En la segunda mitad del siglo pasado, surgieron diseminados por toda Iberoamérica, cantautores para todos los gustos, que clamaban valiente y honestamente, por una infinidad de reivindicaciones sociales: La libertad sindical, la reforma agraria, peticiones a Dios para que los protegiera de la indiferencia, o sencillamente canciones-relato, que narraban la (aún) depauperada realidad de los pueblos oprimidos, como solía llamarse entonces a… los pueblos oprimidos.

Eran hombres y mujeres con corazón y guitarra, que afinaban sus letras para llegar al pueblo esquivando el «intelecto» del tirano de turno.
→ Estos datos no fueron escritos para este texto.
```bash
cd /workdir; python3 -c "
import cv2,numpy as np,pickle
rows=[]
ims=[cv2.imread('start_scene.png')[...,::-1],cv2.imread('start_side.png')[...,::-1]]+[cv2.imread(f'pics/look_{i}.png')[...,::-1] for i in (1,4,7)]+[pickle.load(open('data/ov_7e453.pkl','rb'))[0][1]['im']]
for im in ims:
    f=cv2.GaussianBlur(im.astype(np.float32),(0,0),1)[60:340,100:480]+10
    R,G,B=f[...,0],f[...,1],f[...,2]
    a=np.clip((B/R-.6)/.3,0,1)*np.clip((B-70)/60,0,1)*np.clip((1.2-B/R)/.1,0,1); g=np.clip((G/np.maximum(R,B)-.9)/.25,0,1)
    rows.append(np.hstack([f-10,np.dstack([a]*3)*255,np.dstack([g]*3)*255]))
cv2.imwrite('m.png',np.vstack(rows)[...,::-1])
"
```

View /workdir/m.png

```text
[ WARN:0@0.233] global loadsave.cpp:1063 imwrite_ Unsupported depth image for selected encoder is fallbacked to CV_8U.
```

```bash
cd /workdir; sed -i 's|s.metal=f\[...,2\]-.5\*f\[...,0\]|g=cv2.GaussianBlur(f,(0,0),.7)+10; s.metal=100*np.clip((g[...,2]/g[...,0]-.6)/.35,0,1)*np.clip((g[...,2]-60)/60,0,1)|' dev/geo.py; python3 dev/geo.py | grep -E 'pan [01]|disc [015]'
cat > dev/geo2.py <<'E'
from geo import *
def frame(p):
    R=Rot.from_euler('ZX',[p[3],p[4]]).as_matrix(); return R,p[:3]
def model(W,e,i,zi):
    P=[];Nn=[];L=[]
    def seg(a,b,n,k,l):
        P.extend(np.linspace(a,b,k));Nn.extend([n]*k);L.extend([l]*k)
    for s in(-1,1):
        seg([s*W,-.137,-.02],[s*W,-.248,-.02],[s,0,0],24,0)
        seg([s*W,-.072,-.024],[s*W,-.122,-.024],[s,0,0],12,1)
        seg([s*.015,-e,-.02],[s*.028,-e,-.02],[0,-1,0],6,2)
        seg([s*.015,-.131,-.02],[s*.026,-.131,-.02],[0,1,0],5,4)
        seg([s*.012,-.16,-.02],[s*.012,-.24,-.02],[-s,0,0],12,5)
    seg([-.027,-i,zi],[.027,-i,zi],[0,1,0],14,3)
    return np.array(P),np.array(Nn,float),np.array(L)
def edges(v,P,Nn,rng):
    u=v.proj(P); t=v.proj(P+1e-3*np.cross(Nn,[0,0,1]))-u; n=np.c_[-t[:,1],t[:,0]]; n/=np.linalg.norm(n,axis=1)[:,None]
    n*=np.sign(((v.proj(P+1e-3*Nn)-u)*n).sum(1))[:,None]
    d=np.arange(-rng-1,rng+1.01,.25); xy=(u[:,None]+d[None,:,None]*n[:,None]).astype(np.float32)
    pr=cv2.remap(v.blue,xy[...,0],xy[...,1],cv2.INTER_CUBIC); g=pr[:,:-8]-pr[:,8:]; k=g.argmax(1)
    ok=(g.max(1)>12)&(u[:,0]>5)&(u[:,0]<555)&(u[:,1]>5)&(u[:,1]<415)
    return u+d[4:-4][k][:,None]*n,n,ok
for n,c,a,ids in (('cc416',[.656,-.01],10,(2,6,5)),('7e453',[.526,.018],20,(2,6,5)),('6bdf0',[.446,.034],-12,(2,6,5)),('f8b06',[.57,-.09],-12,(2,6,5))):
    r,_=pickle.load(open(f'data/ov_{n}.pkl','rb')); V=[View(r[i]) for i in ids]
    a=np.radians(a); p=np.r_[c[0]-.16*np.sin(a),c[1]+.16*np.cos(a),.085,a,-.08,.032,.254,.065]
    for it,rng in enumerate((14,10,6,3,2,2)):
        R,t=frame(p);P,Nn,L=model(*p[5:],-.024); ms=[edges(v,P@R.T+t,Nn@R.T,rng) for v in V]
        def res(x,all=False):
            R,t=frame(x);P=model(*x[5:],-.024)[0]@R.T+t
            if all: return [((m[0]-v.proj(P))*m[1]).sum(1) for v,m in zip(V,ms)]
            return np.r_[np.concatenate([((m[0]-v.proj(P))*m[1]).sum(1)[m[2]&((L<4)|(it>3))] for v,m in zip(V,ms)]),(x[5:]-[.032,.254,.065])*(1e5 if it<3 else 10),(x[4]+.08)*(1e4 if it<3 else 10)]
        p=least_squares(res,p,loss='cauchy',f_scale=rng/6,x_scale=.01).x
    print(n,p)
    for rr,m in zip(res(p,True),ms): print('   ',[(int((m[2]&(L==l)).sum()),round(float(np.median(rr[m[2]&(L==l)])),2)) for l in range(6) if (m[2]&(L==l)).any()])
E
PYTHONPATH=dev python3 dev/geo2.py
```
Los más osados cantaban con el estilo simple y contagioso del decreto: Si se calla el cantor, calla la vida. Otros hacían señas por las ventanas, a modo de coplas-axioma que retumbaban en el tarareo de sus protagonistas: Las entrañas de la tierra / va el minero a revolver. / Saca tesoros ajenos y muere de hambre después. Luego, surgieron poetas de tierno vozarrón, que mostraban temerariamente el pecho, con letras que no pierden actualidad: ahora que el petróleo es nuestro / no hablo de carne mechada / porque así le queda al pueblo / en la manifestación.

Eventualmente, la canción social tocó los bordes de la sofisticación, y se mudó a una nueva forma de trovar, elaborando letras de amplio espectro que solían, en su ambivalencia, confundir al menos incauto: Ojalá que las hojas no te toquen el cuerpo cuando caigan / para que no las puedas convertir en cristal./ Ojalá que la lluvia deje de ser milagro que baja por tu cuerpo. / Ojalá que la luna pueda salir sin ti. /Ojalá que la tierra no te bese los pasos. Poesía tan hermosa como ésta, bien podía dirigirse a un oscuro imperio de algún punto cardinal, o a aquella chica despiadada y presumida, protagonista de tu primer desengaño de juventud.

Los tiempos han cambiado y cosas como la reforma agraria y el hambre no han dejado de ser lo que eran: Sinónimos de promesa falsa. Así, bien que las revoluciones «triunfen» o «fracasen» pierden en consecuencia su capacidad de autocrítica. En el primer caso, por complicidad, y en el segundo por descrédito. La canción protesta, debería asemejarse más a un vigía experto, que levante la voz ante las injusticias. Hay muchas más vergüenzas patrias hoy en día, en toda Iberoamérica, a las cuales dedicarles una canción. De hecho, yo la llamaría canción demanda, para estar a tono con los tiempos. A ver quién se moja.